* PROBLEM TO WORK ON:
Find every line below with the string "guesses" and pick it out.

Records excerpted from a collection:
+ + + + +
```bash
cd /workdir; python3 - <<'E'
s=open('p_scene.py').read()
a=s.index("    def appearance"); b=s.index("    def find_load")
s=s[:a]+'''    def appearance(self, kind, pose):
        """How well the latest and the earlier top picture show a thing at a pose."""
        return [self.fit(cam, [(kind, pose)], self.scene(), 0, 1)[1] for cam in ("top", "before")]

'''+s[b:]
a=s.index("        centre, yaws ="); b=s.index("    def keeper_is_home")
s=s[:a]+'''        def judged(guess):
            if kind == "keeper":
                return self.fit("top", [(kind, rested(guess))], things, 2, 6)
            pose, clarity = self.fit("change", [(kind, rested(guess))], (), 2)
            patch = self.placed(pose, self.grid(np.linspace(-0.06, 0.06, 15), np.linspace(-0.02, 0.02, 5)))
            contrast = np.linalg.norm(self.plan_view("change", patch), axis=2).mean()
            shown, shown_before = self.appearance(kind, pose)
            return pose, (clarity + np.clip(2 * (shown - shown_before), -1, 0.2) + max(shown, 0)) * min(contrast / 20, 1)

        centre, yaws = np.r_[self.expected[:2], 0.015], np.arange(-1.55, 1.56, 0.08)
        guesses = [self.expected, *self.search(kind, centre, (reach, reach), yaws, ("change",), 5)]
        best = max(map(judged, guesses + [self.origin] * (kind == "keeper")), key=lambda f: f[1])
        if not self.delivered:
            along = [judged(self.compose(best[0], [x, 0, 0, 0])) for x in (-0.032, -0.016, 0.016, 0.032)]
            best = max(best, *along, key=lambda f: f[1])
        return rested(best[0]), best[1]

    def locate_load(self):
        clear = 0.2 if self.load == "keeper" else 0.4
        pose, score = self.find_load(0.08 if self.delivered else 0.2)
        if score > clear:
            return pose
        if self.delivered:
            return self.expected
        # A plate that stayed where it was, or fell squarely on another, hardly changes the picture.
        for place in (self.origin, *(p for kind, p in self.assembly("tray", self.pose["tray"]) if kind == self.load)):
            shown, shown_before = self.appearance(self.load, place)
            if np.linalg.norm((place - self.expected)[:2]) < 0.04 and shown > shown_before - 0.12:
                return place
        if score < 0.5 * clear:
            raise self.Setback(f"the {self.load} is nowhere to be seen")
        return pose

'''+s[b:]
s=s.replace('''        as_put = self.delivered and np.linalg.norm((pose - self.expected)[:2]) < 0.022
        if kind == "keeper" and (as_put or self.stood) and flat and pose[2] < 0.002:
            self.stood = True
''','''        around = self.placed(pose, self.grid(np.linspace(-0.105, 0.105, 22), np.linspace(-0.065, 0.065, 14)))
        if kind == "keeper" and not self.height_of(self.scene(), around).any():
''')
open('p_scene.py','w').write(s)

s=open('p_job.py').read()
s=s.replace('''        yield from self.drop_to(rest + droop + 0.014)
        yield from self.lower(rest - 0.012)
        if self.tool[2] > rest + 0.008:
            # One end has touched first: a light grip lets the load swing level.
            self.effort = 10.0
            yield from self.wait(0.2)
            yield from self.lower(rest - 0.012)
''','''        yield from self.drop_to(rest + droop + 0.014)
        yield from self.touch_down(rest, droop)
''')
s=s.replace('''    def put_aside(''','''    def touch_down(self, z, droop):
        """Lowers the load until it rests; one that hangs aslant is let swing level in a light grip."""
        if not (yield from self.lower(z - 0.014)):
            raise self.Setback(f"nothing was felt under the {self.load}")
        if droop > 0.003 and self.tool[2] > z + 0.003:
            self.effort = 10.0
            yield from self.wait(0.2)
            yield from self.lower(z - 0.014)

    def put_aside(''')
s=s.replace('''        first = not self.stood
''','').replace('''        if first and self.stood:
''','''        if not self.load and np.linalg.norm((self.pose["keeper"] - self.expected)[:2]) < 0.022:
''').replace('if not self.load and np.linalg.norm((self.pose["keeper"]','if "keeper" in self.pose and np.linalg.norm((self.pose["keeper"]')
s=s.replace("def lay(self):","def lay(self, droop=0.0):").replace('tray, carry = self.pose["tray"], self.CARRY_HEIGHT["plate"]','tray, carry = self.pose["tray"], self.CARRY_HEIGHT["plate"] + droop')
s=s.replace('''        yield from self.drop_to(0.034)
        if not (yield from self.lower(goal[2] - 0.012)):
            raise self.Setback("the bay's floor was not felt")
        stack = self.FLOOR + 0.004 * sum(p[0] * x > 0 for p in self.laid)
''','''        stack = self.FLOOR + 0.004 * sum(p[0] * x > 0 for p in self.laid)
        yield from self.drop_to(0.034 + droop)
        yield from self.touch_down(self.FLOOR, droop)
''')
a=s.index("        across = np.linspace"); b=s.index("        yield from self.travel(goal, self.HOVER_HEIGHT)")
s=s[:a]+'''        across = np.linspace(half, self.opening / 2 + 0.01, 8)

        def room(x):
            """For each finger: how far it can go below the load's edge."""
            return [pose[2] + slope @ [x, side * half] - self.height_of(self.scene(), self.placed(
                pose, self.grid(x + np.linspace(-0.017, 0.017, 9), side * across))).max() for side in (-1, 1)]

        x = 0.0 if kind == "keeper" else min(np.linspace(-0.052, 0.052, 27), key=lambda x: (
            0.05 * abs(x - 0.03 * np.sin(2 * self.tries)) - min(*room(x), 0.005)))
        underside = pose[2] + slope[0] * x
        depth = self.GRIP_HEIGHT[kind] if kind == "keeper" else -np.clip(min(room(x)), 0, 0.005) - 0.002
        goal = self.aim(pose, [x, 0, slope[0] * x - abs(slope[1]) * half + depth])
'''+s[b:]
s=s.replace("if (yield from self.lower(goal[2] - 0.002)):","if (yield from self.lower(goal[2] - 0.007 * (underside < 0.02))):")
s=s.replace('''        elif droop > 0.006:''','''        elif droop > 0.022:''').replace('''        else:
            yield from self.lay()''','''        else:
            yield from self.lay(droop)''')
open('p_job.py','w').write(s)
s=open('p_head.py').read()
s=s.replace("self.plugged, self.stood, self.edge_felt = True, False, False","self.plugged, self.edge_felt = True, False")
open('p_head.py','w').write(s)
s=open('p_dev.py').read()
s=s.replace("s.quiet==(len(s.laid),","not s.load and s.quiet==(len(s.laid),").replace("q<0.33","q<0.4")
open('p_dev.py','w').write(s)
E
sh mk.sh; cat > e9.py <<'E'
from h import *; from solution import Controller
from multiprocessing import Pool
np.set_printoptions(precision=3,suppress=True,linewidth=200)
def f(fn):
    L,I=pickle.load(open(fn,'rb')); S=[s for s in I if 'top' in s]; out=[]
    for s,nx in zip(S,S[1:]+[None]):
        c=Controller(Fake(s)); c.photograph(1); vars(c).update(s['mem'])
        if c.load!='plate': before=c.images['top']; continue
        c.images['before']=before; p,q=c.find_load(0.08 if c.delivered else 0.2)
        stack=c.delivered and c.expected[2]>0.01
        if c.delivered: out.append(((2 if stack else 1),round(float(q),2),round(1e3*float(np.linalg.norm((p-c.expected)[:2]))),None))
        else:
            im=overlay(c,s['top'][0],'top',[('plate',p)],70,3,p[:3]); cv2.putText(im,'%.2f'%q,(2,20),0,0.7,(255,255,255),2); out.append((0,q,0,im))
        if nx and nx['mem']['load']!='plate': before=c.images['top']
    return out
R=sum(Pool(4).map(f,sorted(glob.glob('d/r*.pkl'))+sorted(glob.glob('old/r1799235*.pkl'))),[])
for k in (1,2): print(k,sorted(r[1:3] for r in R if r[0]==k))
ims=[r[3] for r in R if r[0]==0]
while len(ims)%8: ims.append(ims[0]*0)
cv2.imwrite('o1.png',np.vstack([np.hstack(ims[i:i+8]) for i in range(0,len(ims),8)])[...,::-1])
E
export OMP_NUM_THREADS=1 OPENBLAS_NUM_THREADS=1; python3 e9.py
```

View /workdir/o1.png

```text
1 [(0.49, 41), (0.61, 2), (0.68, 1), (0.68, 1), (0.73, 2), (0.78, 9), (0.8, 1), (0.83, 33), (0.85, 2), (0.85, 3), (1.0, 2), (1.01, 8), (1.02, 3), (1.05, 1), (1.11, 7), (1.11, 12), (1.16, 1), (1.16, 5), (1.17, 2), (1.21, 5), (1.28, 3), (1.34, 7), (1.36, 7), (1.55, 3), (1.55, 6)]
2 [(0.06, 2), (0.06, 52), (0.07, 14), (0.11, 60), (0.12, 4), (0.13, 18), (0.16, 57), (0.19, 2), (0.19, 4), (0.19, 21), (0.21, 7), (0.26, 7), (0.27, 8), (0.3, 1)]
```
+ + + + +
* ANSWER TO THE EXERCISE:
        guesses = [self.expected, *self.search(kind, centre, (reach, reach), yaws, ("change",), 5)]
        best = max(map(judged, guesses + [self.origin] * (kind == "keeper")), key=lambda f: f[1])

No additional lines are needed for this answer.